Backers include VC 360 Capital Partners, high net-worth investors and business angels.
Banca AideXa is not a big beast, but it’s growing and, moreover, the small and micro business sector is bountiful, the backbone of the Italian economy with four million businesses.
Revenues up
Banca AideXa recorded revenues topping €29 million in 2024, compared to €12 million in 2023, with a total portfolio of €634 million in outstanding loans at the end of 2024.
It has over 20,000 active customers but currently has just 1.5 per cent market share of guaranteed loans.
Pividori is not immune to the occasional bon mot (“I am an only child. So, I am always asking to be with others”), and likes bigging up his 110-strong staff, planned to grow to 130 this year.
Four of the bank’s staff, the father of two points out, have PHDs in Maths while the average age is 33.

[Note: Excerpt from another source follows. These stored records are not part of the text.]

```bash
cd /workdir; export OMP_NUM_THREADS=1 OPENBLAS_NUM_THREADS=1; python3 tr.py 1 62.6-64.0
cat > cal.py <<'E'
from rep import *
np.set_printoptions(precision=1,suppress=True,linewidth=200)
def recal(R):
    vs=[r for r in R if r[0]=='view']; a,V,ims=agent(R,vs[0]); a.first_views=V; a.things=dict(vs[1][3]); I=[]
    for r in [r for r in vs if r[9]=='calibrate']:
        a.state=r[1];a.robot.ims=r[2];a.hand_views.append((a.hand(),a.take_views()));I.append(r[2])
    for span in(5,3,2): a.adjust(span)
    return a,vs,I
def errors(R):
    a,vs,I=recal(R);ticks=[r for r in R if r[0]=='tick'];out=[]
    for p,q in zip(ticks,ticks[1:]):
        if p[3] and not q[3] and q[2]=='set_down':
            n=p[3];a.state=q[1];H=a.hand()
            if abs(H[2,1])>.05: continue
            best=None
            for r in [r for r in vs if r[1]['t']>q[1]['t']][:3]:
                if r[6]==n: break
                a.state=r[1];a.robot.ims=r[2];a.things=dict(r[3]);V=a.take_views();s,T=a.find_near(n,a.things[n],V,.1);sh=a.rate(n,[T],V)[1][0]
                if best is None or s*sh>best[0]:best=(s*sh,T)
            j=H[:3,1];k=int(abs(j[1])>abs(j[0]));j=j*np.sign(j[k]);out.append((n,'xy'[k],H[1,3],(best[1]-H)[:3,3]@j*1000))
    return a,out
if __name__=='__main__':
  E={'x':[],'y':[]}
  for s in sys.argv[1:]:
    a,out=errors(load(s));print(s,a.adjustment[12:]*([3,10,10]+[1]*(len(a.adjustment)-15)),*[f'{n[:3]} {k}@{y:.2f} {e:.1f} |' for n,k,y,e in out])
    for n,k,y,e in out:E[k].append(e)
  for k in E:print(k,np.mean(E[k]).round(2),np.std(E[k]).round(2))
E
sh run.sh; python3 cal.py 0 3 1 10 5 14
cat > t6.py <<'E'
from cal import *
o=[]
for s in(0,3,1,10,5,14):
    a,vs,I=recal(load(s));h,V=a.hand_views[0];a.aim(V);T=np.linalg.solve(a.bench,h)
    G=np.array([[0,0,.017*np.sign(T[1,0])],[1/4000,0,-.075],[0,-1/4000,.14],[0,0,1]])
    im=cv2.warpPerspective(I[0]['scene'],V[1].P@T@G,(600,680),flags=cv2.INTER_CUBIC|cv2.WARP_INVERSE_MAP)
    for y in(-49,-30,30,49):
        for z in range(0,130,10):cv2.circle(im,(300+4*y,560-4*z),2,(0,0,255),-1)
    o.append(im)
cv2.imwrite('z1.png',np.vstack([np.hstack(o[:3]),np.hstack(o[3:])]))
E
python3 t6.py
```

His management style, he says, is team-centric, saying he’s a “glass half full” manager, who will push colleagues when he senses an opportunity.
Hitting profit and future
Pividori says one of the bank’s big achievements under his tenure is hitting a profit at the end of 2024, with full-year profitability on the cards for 2025.
However, there are challenges ahead for the bank and its rivals as state guarantees for businesses are decreasing, despite an economic credit crunch.
That said, 2025 is already looking busy: an office move and a new credit scoring feature are to come while growing its broker network and inking in partnerships with banks are also on the agenda.
It is also targeting €45 revenues for 2025 and the CEO says a goal is to snatch four per cent of the guaranteed loans market in five years.
The CEO says:
“With our financial innovations and constant technological support, our goal is to assist an increasing number of these companies, which currently represent 30 per cent of GDP and approximately half of all jobs.”
Pividori might be busy with the day job, but weekends are downtime, spent with the family, in the Alps or playing a bit of padel.